A figure moved to the window in the girl’s face. It was backlit; he couldn’t make out who it was. Water was rising around his feet, soaking through his shoes, making him cold.

Davis says, “There’s some people I want you to meet.” His voice is so soft Beltrane can barely hear it. Davis is sitting on the edge of his desk, looming over him. His eyes are moist.

Beltrane blinks. “I got to get out of here.” “Just wait. Please?”

“You can’t keep me here. I ain’t a prisoner.”

“No, I know. Your . . . your ghost is very strong. I’ve never seen one that was a—a city, before.”

Beltrane is suddenly uncomfortable with Davis’s proximity to him. “What you doing this close? Back off a me, man.”

Davis takes a deep breath and slides off his desk, moving back to his side of it. He collapses into his chair. “There’s some people I want you to meet,” he says. “Will you stay just a little bit longer?”

The thought of going outside into this strange city does not appeal to Beltrane. He doesn’t know the neighborhood, doesn’t know which places are safe for homeless people to go and which places are off-limits—whether due to police, or thugs, or just because it’s someone else’s turf. He was always safe in New Orleans, which he knew as well as he knew his own face. But new places are dangerous.

“You got another cigarette?” he says. Davis seems to relax a little, and passes one to him. After it’s lit, he says, “How come I can’t get rid of it?”

“You can,” says Davis. “It’s just that you shouldn’t. Do you—do you really know what a ghost is, Mr. Beltrane?”

“This must be where you start preaching.”

“A ghost is something that fills a hole inside you, where you lost something. It’s a memory. Sometimes it can be painful, and sometimes it can be scary. Sometimes it’s hard to tell where the ghost ends and real life begins. I know you know what I mean.”

Beltrane just looks away, affecting boredom. But he can feel his heart turning in his chest, and sweat bristling along his scalp.

“But if you get rid of it, Mr. Beltrane, if you get rid of it, you have

nothing left.” He pauses. “You just have a hole.”

Beltrane darts a glance at him. Davis is leaning over his desk, urgency scrawled across his face. He’s sweating, too, and his eyes look sunken, as though someone has jerked them back into his head from behind. His appearance unnerves Beltrane, and he turns away.

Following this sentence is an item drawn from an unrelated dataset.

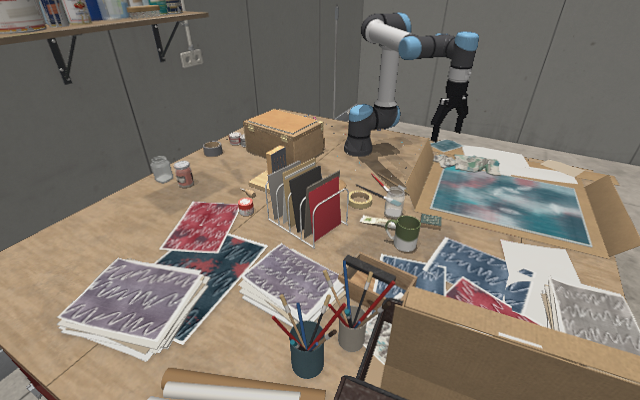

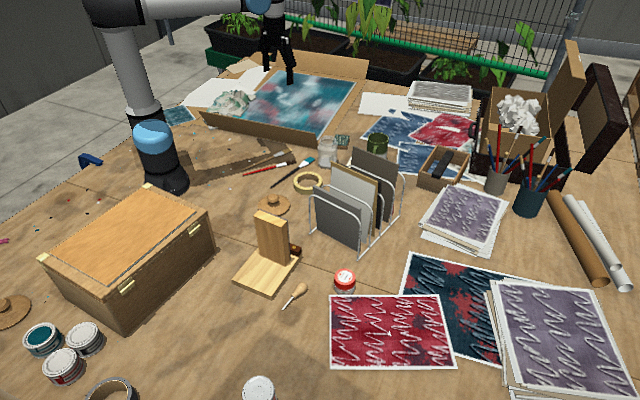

“Emptiness. Silence. Is that really better? You need to think carefully about what you decide you can live without, Mr. Beltrane.” He pauses for a moment. When Beltrane stays silent, he leans even closer and asks, “What do you really think is going to happen when you make that call tomorrow?” A cold pulse of fear flows through Beltrane’s body. But before he can think of a response, a sound reaches them through the closed door. People

are entering the church from the street.

Davis smiles suddenly. It’s an artificial smile, manic, out of all proportion to any possible stimulus. “They’re here! Come on!”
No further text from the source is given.